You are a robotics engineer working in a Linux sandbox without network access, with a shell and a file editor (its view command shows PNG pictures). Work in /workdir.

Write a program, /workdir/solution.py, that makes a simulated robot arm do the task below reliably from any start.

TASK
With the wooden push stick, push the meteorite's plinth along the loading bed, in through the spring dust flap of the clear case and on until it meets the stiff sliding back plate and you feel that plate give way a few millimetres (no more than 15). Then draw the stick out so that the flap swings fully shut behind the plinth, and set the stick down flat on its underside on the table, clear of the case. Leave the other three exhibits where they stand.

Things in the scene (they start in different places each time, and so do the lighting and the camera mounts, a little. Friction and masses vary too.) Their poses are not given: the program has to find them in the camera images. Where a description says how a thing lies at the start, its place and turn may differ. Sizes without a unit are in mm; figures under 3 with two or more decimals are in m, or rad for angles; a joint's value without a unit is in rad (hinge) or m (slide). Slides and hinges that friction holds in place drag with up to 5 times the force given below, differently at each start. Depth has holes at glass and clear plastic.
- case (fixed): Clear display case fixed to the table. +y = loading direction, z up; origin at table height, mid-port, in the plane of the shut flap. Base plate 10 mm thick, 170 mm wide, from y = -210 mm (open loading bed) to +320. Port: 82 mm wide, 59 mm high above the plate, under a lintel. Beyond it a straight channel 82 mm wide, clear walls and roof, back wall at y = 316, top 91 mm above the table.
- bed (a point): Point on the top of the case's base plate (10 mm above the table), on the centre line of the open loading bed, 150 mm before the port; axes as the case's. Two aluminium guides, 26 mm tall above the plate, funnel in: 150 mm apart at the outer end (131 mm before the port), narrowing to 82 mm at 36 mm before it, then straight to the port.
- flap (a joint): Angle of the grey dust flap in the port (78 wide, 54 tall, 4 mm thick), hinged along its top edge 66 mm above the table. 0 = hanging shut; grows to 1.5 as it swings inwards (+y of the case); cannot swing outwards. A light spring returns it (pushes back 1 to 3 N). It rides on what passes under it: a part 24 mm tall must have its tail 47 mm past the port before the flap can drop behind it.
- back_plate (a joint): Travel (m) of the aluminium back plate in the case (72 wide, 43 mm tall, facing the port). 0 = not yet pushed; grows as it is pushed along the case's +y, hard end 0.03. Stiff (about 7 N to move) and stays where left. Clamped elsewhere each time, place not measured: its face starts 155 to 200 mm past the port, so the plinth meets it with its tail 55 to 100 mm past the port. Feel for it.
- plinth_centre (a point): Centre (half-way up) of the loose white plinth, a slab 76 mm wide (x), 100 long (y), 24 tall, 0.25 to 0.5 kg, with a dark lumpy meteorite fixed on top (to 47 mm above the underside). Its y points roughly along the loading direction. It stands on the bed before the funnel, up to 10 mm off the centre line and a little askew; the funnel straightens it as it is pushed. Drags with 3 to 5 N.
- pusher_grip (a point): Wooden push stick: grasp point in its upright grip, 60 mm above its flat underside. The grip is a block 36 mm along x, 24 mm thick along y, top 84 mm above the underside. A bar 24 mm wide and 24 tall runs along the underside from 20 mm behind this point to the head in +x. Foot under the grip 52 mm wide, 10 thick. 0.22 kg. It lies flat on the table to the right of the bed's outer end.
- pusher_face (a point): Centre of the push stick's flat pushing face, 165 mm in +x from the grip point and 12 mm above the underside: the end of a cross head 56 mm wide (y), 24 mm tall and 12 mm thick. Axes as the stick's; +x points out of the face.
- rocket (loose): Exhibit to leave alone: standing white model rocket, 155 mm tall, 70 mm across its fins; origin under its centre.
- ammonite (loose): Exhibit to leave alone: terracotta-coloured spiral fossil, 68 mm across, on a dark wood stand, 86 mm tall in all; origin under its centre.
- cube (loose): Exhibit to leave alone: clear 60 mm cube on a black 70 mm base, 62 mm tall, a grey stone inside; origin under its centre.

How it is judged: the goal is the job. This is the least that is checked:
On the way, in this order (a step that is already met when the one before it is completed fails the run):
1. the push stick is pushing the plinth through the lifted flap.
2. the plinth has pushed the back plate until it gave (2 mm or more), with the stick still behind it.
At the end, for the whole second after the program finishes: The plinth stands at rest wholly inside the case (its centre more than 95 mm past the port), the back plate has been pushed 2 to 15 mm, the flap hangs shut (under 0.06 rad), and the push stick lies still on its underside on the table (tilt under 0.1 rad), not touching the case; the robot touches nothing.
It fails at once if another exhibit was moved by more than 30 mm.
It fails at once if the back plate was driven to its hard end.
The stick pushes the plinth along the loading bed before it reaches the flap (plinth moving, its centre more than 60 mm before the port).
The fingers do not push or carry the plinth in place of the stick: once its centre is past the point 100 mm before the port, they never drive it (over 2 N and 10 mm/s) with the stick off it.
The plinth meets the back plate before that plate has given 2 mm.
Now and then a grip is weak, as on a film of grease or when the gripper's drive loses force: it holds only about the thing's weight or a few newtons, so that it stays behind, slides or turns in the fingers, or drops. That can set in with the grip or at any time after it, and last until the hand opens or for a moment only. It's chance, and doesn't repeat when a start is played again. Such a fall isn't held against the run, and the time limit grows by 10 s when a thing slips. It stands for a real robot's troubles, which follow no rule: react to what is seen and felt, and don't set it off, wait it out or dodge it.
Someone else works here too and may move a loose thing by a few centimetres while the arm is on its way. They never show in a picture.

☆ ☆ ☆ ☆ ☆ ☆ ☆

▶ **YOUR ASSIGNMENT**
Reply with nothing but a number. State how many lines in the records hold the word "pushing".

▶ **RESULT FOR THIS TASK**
2